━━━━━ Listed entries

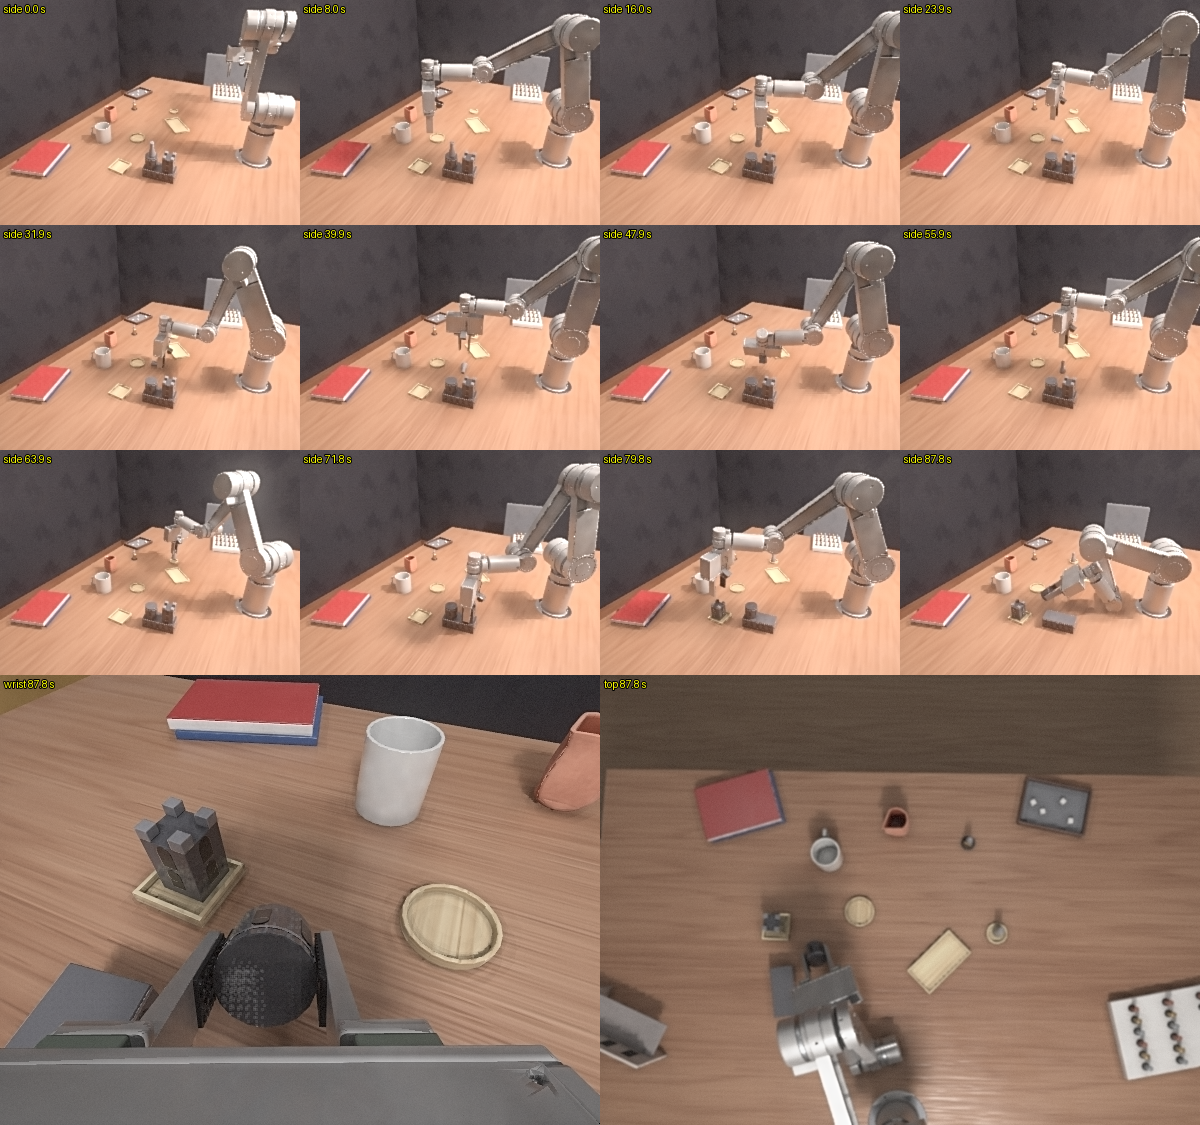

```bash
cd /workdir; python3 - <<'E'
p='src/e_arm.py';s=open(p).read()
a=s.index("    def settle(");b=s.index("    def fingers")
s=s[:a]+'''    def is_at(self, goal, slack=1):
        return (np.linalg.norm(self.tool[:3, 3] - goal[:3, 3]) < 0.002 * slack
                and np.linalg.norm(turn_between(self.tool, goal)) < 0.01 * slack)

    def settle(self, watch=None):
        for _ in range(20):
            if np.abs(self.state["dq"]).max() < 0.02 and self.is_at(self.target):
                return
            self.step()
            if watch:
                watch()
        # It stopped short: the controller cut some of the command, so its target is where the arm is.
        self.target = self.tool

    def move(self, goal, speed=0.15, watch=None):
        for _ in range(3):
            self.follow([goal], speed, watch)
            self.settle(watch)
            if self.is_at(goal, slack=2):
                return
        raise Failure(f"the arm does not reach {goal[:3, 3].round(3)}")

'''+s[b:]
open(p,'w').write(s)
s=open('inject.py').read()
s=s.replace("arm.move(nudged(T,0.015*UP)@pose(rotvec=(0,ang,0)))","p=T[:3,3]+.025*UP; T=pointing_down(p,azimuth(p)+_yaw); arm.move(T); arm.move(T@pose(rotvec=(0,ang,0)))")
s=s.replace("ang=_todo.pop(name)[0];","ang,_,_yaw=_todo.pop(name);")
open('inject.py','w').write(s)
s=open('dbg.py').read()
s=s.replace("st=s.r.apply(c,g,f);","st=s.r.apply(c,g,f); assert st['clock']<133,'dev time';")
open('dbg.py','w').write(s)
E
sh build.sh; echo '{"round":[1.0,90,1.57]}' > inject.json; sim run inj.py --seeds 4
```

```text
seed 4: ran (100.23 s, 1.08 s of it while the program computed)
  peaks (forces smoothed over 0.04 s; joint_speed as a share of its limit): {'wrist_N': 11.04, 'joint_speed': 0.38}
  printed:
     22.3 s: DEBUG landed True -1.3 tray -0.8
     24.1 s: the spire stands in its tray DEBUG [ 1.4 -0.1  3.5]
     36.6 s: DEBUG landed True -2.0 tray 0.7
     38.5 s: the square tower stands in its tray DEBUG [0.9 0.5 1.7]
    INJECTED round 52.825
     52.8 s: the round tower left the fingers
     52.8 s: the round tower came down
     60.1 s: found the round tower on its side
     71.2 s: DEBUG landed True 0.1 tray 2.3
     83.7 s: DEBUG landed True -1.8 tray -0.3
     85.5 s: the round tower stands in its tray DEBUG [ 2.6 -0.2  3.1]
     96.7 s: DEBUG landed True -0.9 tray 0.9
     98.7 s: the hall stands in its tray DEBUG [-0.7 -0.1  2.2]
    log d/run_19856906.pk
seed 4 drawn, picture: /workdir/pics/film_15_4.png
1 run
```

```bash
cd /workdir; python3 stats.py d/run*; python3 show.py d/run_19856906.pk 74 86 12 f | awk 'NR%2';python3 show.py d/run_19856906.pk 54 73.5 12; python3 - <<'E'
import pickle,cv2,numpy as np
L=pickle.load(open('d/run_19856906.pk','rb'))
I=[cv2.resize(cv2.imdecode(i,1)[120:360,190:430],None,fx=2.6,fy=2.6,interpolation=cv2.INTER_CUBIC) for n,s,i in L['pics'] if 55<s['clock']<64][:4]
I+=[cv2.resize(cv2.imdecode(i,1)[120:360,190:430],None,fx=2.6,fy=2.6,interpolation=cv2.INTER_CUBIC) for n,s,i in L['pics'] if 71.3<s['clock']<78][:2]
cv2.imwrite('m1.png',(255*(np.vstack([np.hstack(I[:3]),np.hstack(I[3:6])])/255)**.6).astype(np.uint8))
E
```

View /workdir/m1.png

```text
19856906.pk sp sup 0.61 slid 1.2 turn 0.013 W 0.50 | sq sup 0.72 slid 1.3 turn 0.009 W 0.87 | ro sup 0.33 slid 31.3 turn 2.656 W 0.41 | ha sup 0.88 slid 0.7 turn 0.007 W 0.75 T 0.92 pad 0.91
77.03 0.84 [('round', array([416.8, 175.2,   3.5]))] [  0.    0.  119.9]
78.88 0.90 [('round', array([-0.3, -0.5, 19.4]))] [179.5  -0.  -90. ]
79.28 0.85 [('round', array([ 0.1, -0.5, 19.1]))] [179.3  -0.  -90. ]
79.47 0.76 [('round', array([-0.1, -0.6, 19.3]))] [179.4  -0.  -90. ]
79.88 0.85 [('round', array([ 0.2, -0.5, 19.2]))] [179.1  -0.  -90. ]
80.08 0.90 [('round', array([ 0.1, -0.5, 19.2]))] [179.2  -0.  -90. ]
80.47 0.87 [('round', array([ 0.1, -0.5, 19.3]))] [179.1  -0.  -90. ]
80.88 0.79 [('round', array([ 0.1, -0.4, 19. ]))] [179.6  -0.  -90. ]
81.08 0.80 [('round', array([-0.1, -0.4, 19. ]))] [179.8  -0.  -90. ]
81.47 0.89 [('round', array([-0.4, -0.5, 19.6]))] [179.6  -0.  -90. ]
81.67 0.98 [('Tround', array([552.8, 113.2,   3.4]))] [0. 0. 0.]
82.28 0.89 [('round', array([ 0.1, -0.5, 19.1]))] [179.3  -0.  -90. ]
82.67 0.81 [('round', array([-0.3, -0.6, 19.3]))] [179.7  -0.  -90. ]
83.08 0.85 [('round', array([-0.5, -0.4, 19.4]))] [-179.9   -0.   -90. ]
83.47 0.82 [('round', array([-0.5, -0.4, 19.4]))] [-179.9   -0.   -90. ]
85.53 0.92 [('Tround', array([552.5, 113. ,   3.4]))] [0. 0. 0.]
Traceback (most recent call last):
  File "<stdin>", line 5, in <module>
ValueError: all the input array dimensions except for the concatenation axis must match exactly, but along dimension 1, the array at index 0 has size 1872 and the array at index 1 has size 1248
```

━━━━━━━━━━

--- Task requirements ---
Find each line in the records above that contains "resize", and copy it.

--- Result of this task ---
I=[cv2.resize(cv2.imdecode(i,1)[120:360,190:430],None,fx=2.6,fy=2.6,interpolation=cv2.INTER_CUBIC) for n,s,i in L['pics'] if 55<s['clock']<64][:4]
I+=[cv2.resize(cv2.imdecode(i,1)[120:360,190:430],None,fx=2.6,fy=2.6,interpolation=cv2.INTER_CUBIC) for n,s,i in L['pics'] if 71.3<s['clock']<78][:2]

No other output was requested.